We have to learn some immediate lessons because our challenge is enormous in the coming weeks. Electing Lula and defeating Bolsonaro, we now know, will be more difficult and—for that very reason, more vital.

Where we went wrong

The first lesson, obvious but still difficult to understand, is that“optimism of the will” can never replace realism in analysis. The social strength of the neo-fascist Bolsonaro movement (as well as Bolsonaro’s vote compared to the first round in 2018) has grown and solidified. The impressive stability of Bolsonaro’s electoral support of about a third of the electorate, despite ups and downs, observed in the polls throughout his term—despite the sickening trail of destruction and death in those four years—is the strongest indicator of this. Moreover, Lula’s rise in the polls led us to underestimate the continuing strength of “anti-PTism” (opposition to the Workers Party) that manifests itself in wide layers of society, especially in the center and south of the country. This “anti-PTism” is still capable of encouraging a “lesser evil”vote for Bolsonaro, as we saw in São Paulo and Rio de Janeiro, where Bolsonaro’s vote was much higher than pre-election polls showed.
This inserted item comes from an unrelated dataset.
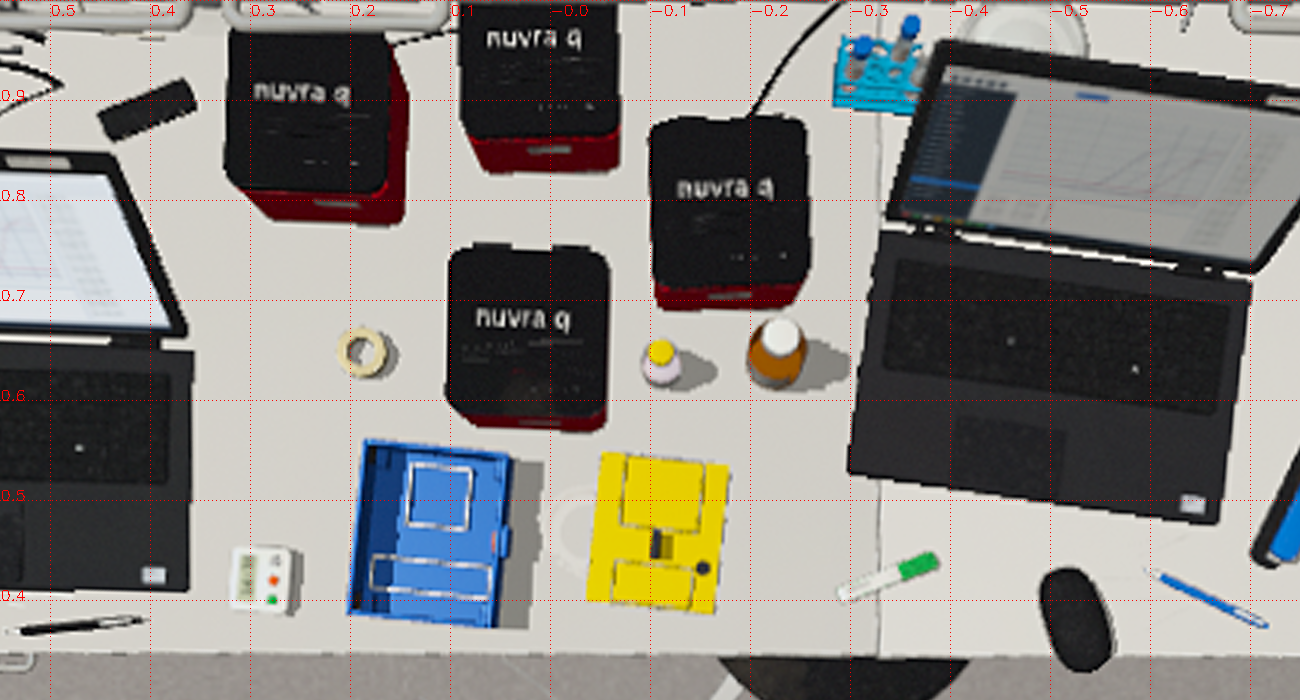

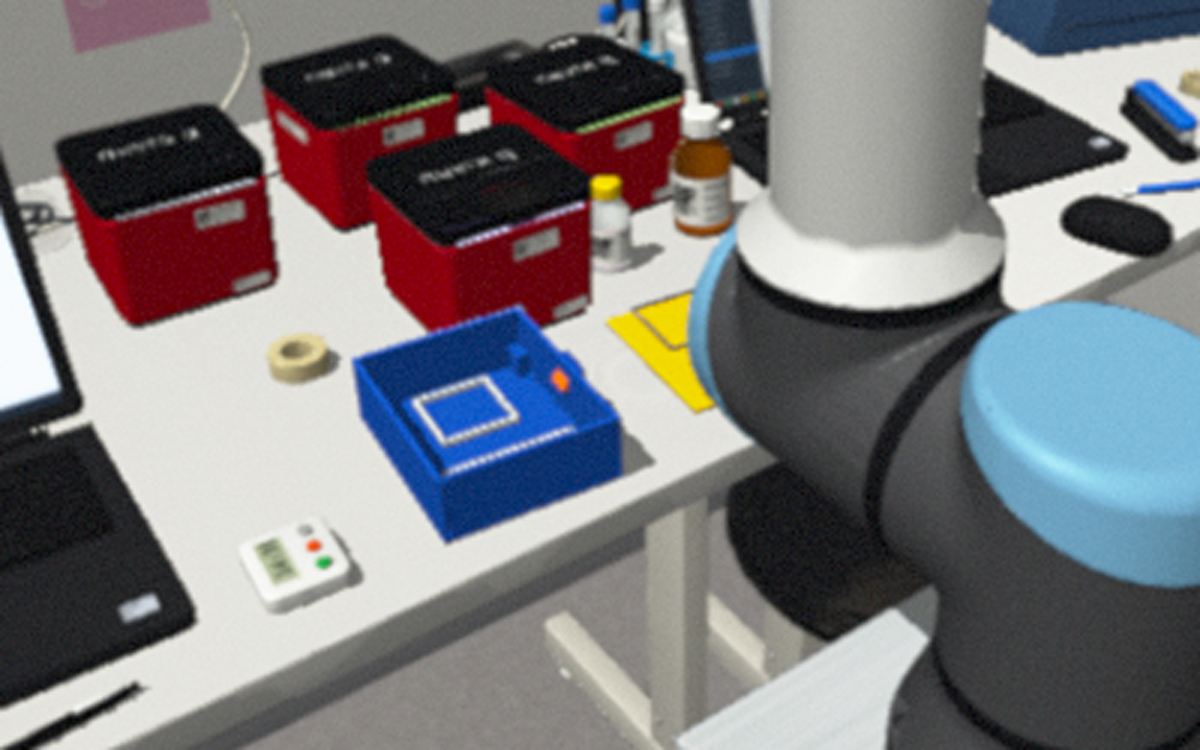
The second lesson is that electoral polls should be read not only mathematically, but in light of deeper political and social dynamics, understanding that a poll represents a snapshot in time. Superficially, the polls called Lula’s vote correctly (within the margin of error), as well as Simone Tebet’s [the centrist Brazilian Democratic Movement’s candidate,who won about 4 percent of the vote in the first round], exceeding the vote of the center-left candidate Ciro Gomes. The polls were much less accurate on predicting Bolsonaro’s vote and much more accurate with Ciro’s vote. Clearly, there was a migration of most of Ciro’s votes to Bolsonaro—which our aforementioned optimistic illusion did not grasp, since it insisted on characterizing that this vote would go to Lula—driven more by a center-left perspective—when anti-PTism was his main appeal. But this alone would not explain Bolsonaro’s vote.

It is easy to see that the extreme right, around the world, has often had a stronger election day result than pre-election polls showed. One could speculate that a mixture of “bashful” voting(not admitting to planning to vote for Bolsonaro) and “self-fulfilling prophecy” (“If I believe the polls lie, I won’t tell you the truth”) explains it. But, at least in the specific case of Brazil (and in the United States, analyses of the Trump vote shows something similar), it is a fact that the polls captured a majority of votes for Lula in the lower income strata of the population and the opposite in relation to Bolsonaro. The lower income strata are, historically, those who abstain the most in elections. They are internal migrants who never established a stable voting address. Or they do not have the resources to pay for transportation to the polling places. [In large cities, especially in the megalopolises of the southeast, these distances can be great, due to changes of residence throughout their lives.]Sectors in which the daily struggle to survive can be so hard that it completely disconnects life from the national political calendar and the exercise of political citizenship. Abstention in this first round was 20.95 percent of the electorate, the highest in the last 20 years. Polls cannot adequately weight this factor.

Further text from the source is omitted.